DorsetLady profile image
DorsetLadyPMRGCAuk volunteer in reply toShaza123

Very difficult I appreciate- so guess you have to try their way, but you also have to tell them if it isn’t working whether they like it or not….

Shaza123 profile image
Shaza123 in reply toDorsetLady

👍

Shaza123 profile image
Shaza123 in reply toDorsetLady

🤣

tangocharlie profile image
tangocharlie in reply toShaza123

Ah, so she is assuming that the MTX will act as a steroid sparer so you can function on a lower dose of steroids. It's a possibility, for some, but not guaranteed, and also hard to tell because steroids work pretty immediately whereas MTX takes time to kick in. The main thing here is you need help tapering down the steroids, the schedule she has given you may or may not work and you need to know what to do if you overshoot the dose, ie reduce too much or too soon

PMRpro profile image
PMRproAmbassador in reply toShaza123

Somehow I doubt that the MTX will help with the pain of PMR. In PMR it doesn't work on the disease process, it potentiates the effect of pred. If you take too much pred away it may not be enough even with MTX.

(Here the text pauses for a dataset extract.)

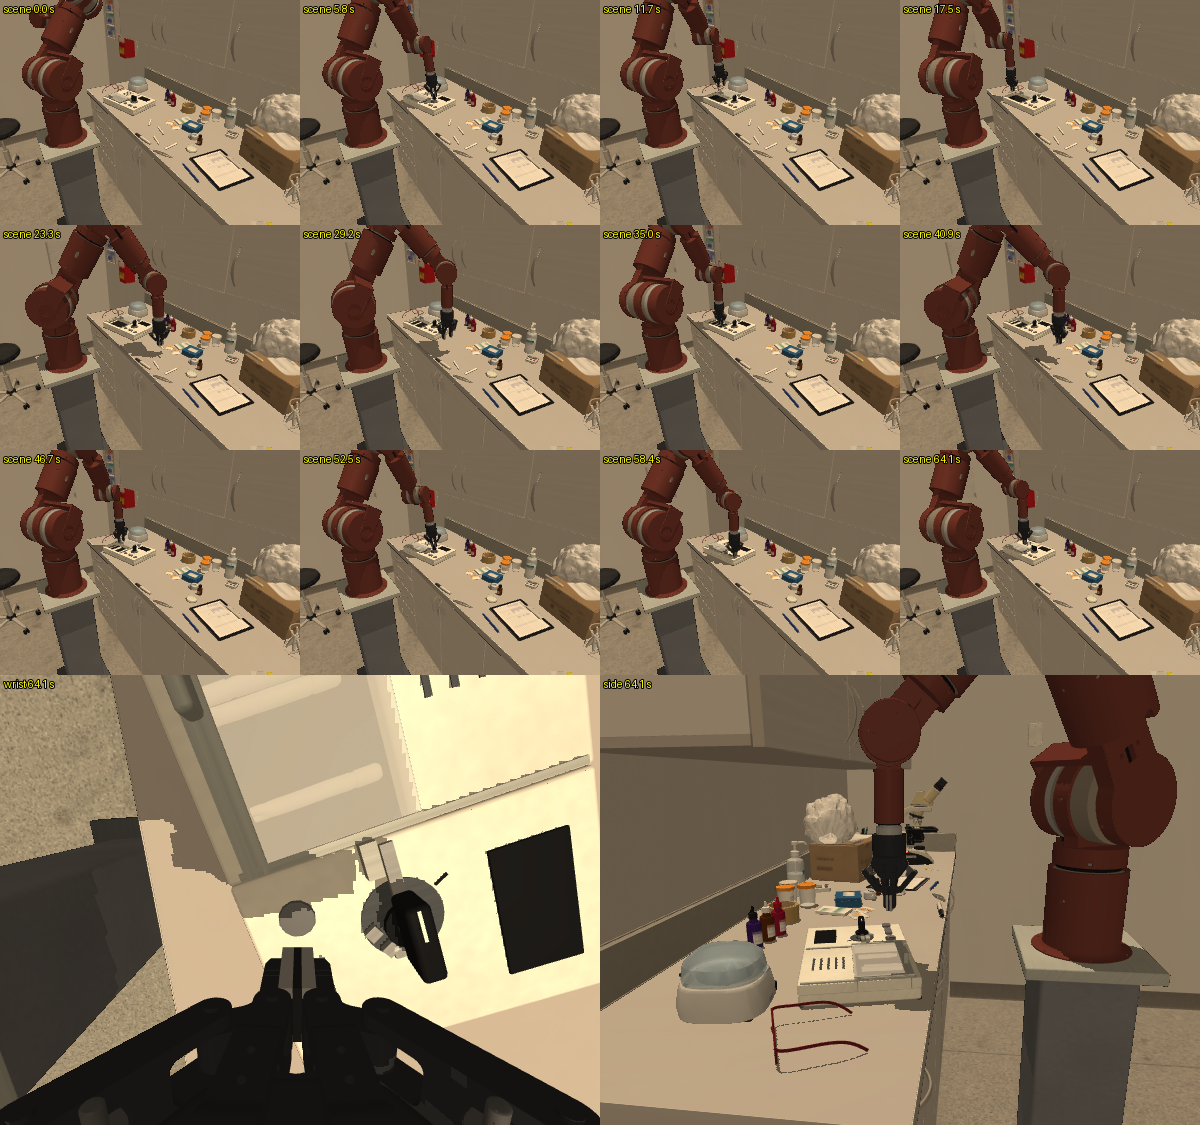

And as DL says - don't be backward in coming forward if it doesn't work and the PMR part worsens again.

tangocharlie profile image
tangocharlie

My opinion - get a new rheumatologist, one who has experience of treating patients with PMR who don't fit what they once read in the textbooks. Every case is different and needs an individual approach, flares are commmon and it's not a case of a straight line reducing dose. It says that in the actual guidelines for rheumatologists. Some rheumies reckon MTX works for PMR but it does for some and doesn't for others and for some like me there were horrendous side-effects; I'd take the steroids any day. No proper trials have yet been done on the efficacy of MTX for PMR so it is very much an experiment, yet they negect to tell people that. Ooh my blood is boiling, time for a cup of tea ....

Shaza123 profile image
Shaza123 in reply totangocharlie

I know what you mean that’s why I thought I’d do the post I get so confused I feel sometimes they don’t really fully understand

tangocharlie profile image
tangocharlie in reply toShaza123

They don't fully understand, not even the more enlightened ones, as so little is known about how to treat PMR and every patient is different, yet they assume all our bodies work the same. Read up all the info on here about how to reduce the steroid dose eg the Dead SLow Nearly Stop method. And ask questions ono here, there's a wealth of experience that even the professionals themselves turn to

DorsetLady profile image
DorsetLadyPMRGCAuk volunteer

I would stick to the 0.5mg a time -and agree with others MTX is good for RA (guess that’s why you’re on it) but doesn’t always do a lot for PMR ..

Shaza123 profile image
Shaza123 in reply toDorsetLady

I’ve decided to do two weeks at 10 and a half mg then two weeks at 10 il still be going down 1 mg a month as she’s suggested but it won’t be such a big jump. I will have to suck it and see

SheffieldJane profile image
SheffieldJane

I wouldn’t, the inability to raise my arms high is my original red flag symptom. I would not be reducing, I might even be increasing and resting. Some of these doctors seem to blithely make it up.